Relevant date: 2018 May 30th
This works today but there is no guarantee this is the right way in a month and especially a year later.
After install WSL and then Debian linux, the first thing I did was something recommended from the reviews:
sudo apt update && sudo apt full-upgrade && sudo apt install aptitude sudo aptitude install ~pstandard ~prequired ~pimportant -F%
Googling led to some goofy answers like using a PPA (which isn’t a bad thing) but you can screw up your environment if not careful
So….. time to go old school and build from source.
sudo apt-get install -y make build-essential libssl-dev zlib1g-dev sudo apt-get install -y libbz2-dev libreadline-dev libsqlite3-dev wget curl llvm sudo apt-get install -y libncurses5-dev libncursesw5-dev xz-utils tk-dev
Those are the basic requirements BUT I am fairly certain somethings like lxml (for Beautiful Soup) will be missing. Not an issue if you don’t intend to use lxml AND they are not required for building the python 3.6 interpreter.

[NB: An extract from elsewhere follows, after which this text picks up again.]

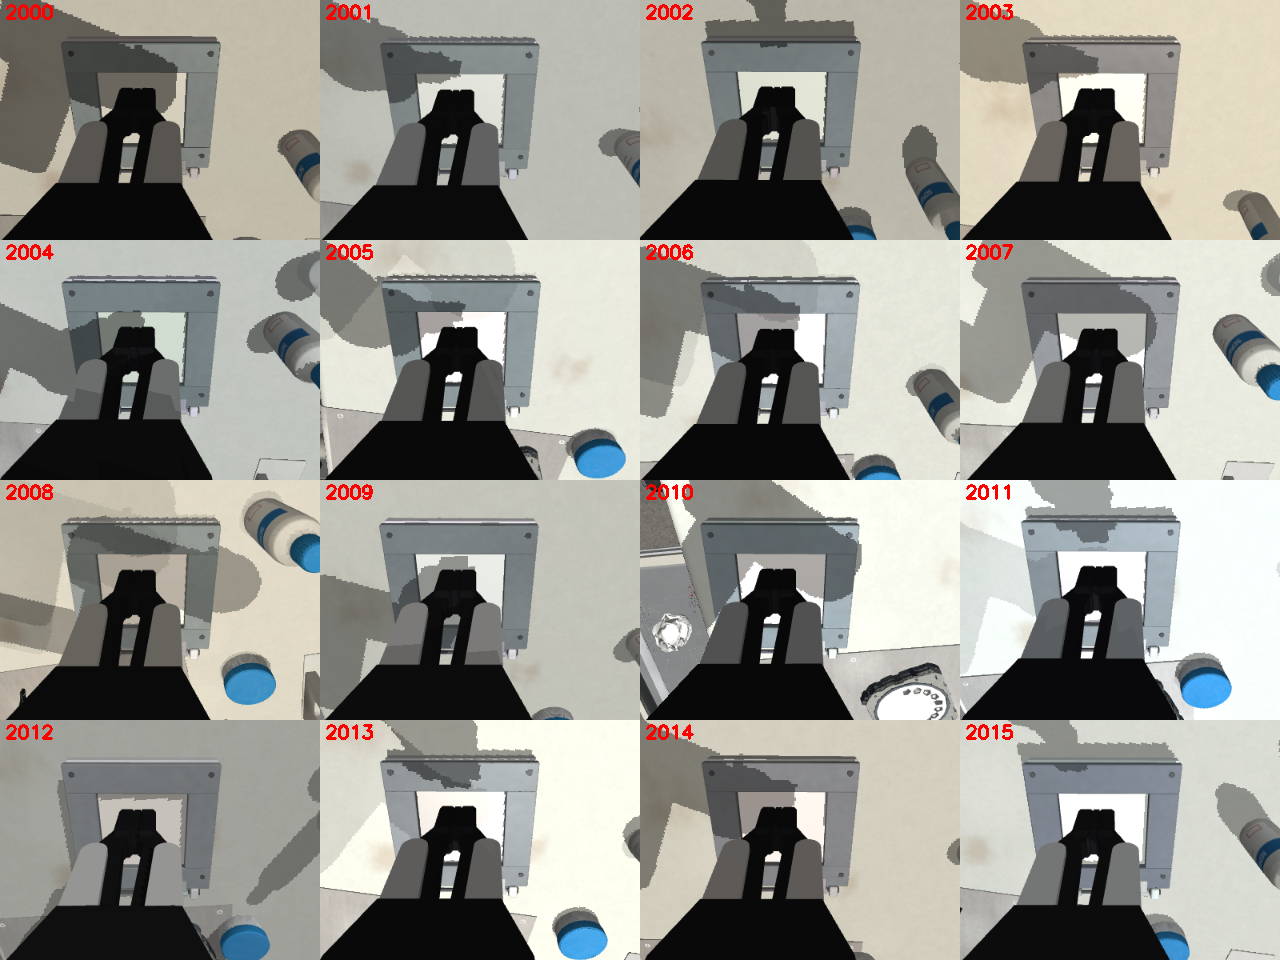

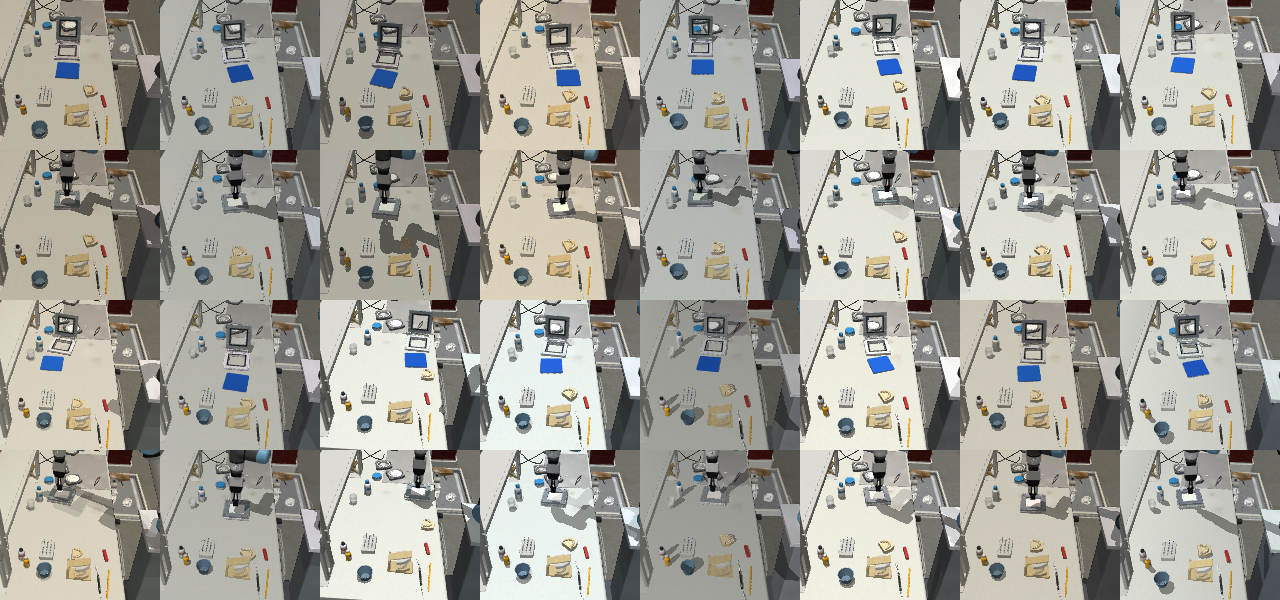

wget https://www.python.org/ftp/python/3.6.5/Python-3.6.5.tgz tar xvf Python-3.6.5.tgz cd Python-3.6.5 ./configure --enable-optimizations --with-ensurepip=install make sudo make altinstall
NOTE! you can do
make -j8
for a faster build time BUT ideally using
-j# where the # is the number of cores on your CPU
is better
NOTE! if you have a faster computer, the actual compile process is fairly quick but than it runs a post build unit testing suite that is absolutely massive because of the `–enable-optimizations` flag. If you need speed for a commercial environment AND you are 100% certain your environment across all machines is the same, just retar up the source directory with the pre-built binaries, send it to each machine, and then run `make altinstall`.
From there you can run
user@machine:~/$python3.6.5
some people recommend fiddling with
alternatives
so you can just do
user@machine:~/$python3.6.5
but generally I use virtualenv and explicitly make a new environment with my version of python to keep me sane.